How to cleanly sleep indefinitely?
Asked Answered
F

1

5

A few threads are started in my code and I need at the end of the script to sleep indefinitely, without this sleep being a major hit on the performance1.

One possibility can be to loop indefinitely with a short sleep:

while True:
    time.sleep(1)

or sleep for a long time

time.sleep(4000000)

or

import signal
signal.pause()

But:

  • I did not manage to find the largest time sleep would accept (sys.maxint is too large)

  • signal.pause() is implemented in Unix only

  • and the first "sleep loop" does not look clean to me (why 1 second and not 10, or 0.1?)

Is there a clean, pythonic way to sleep indefinitely?


1 I do not control the threads directly, otherwise I would have gone for threading.Thread.join() as the threads themselves will not end.

Finagle answered 7/5, 2018 at 14:44 Comment(11)
why? you want a job scheduler perhaps?Bank
How about you join() the threads or the thread pool?Bustamante
"cleanly sleep" looks like an oxymoron...Jutland
@Chris_Rands: the long story is that I use a messaging library (Paho MQTT) which starts its own threads (which in turn never stop, they are responsible for listening to incoming and outgoing events). I do not have control over these threads so I just would like to suspend the main thread (or sleep) while the other threads do their work. I could make use of the indefinite loop in the library in a separate thread, but I am afraid of border effects of such "thread in thread" approach (maybe overly afraid)Finagle
@KlausD. please see the footnote in my questionFinagle
There's nothing wrong with sleeping for a long time in an infinite loop. Every N seconds, the scheduler will wake your thread, loop around to the next sleep and then move on. No harm done; very quick. Your MQTT library probably has a method to do this for you. The Eclipse Paho MQTT Python docs show client.loop_forever() as an example.Errhine
threading.enumerate gives you the list of all running threads including the main one, so you could wait (join) them.Rapping
to me sleep indefinitely == stop running. What is the condition that stops sleeping? If there is none at all then why aren't you just letting the process end?Germanic
Given that something like while True: i+= 1 will increment i millions of times per second, calling time.sleep(1) introduces a relatively tiny amount of overhead, and sleeping longer as your granularity allows introduces even less.Ankylosaur
@TadhgMcDonald-Jensen: because there are other threads which must be running and I do not want them to die because the main thread is overFinagle
@CristianCiupitu: that's a great idea - would you mind turning this into an answer (or just bootstrap it so that I can edit with actual code), I would be glad to accept it.
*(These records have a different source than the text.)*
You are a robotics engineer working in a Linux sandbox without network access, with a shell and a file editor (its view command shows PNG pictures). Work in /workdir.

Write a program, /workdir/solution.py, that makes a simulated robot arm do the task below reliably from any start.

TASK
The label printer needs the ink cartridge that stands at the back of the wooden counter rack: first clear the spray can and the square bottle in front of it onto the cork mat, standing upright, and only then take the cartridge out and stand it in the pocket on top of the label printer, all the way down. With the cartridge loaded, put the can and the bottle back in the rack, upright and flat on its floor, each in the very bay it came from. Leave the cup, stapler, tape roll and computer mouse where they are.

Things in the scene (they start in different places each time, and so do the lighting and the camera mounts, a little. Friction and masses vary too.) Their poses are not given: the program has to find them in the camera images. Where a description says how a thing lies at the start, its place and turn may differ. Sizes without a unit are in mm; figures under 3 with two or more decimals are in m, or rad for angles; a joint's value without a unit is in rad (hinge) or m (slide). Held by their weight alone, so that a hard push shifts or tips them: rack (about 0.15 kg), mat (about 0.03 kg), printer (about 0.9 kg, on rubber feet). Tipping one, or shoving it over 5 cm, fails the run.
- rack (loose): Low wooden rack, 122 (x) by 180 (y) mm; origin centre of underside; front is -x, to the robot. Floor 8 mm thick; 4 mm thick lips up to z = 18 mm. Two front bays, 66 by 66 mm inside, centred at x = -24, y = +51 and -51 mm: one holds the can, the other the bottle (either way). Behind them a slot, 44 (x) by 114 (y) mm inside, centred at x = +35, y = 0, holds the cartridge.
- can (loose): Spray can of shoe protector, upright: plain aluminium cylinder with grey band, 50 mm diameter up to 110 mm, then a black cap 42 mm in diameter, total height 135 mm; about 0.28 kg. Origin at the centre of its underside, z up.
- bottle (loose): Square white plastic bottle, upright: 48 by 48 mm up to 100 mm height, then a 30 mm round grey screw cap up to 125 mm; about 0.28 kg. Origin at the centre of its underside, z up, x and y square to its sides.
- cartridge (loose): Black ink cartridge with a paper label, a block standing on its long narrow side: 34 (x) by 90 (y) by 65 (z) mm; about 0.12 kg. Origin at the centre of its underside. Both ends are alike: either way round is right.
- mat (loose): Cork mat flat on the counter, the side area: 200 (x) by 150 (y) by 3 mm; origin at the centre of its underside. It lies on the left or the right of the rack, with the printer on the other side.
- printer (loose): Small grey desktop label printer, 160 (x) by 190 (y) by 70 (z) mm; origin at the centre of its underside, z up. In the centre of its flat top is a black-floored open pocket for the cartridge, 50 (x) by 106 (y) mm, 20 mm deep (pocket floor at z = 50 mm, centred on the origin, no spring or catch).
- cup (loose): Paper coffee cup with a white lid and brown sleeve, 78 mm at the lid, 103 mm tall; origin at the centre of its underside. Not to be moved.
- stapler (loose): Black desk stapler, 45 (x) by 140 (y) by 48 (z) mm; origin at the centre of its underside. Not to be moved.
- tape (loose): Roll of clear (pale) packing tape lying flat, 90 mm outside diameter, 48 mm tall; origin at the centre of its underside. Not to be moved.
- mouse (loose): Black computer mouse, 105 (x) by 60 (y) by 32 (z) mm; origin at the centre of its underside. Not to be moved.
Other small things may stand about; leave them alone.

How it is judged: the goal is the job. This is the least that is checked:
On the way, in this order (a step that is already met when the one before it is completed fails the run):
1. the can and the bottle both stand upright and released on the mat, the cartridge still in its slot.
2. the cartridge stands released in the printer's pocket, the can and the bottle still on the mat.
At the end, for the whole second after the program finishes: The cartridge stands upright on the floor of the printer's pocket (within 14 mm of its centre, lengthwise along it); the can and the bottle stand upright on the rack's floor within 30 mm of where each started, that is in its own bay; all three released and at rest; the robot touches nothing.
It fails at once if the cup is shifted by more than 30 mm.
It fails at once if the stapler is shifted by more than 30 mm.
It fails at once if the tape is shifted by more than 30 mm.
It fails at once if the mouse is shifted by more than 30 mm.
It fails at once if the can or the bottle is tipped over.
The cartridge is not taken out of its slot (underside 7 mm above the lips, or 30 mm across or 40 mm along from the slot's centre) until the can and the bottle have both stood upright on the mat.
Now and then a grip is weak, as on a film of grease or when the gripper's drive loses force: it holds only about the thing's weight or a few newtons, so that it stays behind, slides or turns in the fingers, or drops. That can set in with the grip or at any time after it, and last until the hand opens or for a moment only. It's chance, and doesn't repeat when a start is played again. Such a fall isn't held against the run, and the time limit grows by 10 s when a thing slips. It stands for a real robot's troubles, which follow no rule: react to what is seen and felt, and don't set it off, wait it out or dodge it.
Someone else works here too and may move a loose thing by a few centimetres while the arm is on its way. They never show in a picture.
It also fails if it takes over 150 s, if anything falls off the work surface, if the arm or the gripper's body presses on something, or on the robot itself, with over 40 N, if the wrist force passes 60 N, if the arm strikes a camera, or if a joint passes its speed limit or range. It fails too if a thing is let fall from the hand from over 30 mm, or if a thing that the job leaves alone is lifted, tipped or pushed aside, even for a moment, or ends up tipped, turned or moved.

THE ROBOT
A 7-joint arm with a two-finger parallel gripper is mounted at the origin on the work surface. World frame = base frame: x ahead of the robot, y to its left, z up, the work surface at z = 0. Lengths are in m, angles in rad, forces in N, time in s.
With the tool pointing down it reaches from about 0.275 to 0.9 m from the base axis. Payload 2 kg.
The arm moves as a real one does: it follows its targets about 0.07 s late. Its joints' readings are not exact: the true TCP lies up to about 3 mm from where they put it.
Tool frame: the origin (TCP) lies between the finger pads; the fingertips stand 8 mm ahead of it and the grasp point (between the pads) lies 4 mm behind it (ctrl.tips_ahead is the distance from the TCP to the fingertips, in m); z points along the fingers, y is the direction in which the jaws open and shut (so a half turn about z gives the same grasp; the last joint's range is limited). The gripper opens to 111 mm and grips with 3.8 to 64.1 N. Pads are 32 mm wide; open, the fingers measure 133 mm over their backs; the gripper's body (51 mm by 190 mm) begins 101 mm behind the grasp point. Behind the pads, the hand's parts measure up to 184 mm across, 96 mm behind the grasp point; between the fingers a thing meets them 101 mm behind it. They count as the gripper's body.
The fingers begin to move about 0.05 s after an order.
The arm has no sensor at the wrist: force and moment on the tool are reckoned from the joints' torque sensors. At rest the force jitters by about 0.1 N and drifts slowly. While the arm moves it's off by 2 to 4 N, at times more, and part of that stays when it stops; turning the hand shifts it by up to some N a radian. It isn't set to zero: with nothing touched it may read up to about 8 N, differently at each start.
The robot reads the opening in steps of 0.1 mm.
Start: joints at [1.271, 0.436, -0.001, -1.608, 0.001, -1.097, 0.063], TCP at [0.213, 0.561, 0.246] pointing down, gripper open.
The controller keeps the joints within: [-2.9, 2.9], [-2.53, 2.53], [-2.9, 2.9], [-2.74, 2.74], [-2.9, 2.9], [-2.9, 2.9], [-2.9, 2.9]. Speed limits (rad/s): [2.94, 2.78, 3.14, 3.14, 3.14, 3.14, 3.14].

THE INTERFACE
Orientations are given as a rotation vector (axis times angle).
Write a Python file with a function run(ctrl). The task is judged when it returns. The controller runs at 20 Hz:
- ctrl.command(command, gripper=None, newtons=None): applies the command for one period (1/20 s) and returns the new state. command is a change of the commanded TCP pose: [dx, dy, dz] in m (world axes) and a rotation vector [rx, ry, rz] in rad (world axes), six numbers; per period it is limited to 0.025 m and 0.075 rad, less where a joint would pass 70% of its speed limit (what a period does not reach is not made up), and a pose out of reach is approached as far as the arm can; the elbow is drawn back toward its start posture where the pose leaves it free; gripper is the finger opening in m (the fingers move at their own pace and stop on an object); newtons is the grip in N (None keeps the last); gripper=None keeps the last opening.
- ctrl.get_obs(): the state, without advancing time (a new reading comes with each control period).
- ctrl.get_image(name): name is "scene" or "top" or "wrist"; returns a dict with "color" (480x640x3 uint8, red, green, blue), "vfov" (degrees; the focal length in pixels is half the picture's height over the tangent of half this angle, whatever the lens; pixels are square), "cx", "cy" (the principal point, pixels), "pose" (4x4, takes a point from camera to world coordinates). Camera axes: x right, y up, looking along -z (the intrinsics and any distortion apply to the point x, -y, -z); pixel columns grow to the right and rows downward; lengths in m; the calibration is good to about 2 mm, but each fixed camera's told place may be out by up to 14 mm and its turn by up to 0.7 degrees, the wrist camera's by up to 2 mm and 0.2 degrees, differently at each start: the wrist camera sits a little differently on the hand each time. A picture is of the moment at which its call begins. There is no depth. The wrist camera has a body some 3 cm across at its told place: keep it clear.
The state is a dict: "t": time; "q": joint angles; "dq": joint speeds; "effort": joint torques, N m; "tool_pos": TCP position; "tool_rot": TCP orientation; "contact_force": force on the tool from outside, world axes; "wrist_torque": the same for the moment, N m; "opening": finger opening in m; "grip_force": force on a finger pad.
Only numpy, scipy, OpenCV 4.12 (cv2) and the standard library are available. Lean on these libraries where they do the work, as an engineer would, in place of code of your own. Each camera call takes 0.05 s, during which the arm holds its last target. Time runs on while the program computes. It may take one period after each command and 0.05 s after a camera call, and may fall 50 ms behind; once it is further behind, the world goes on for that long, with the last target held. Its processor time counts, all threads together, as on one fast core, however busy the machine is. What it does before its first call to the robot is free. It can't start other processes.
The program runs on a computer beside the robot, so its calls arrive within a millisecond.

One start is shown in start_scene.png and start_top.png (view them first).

It seems to be the most natural one in my case and I did not know that i could enumerate all running thread, even the ones I did not start explicitly.Finagle
R
6

threading.enumerate gives you the list of all running threads including the main one, so you could do this:

main_thread = threading.main_thread()
while True:
    L = threading.enumerate()
    L.remove(main_thread)  # or avoid it in the for loop
    for t in L:
        t.join()

The while True is needed in case your library creates new threads while you wait for the current ones to finish.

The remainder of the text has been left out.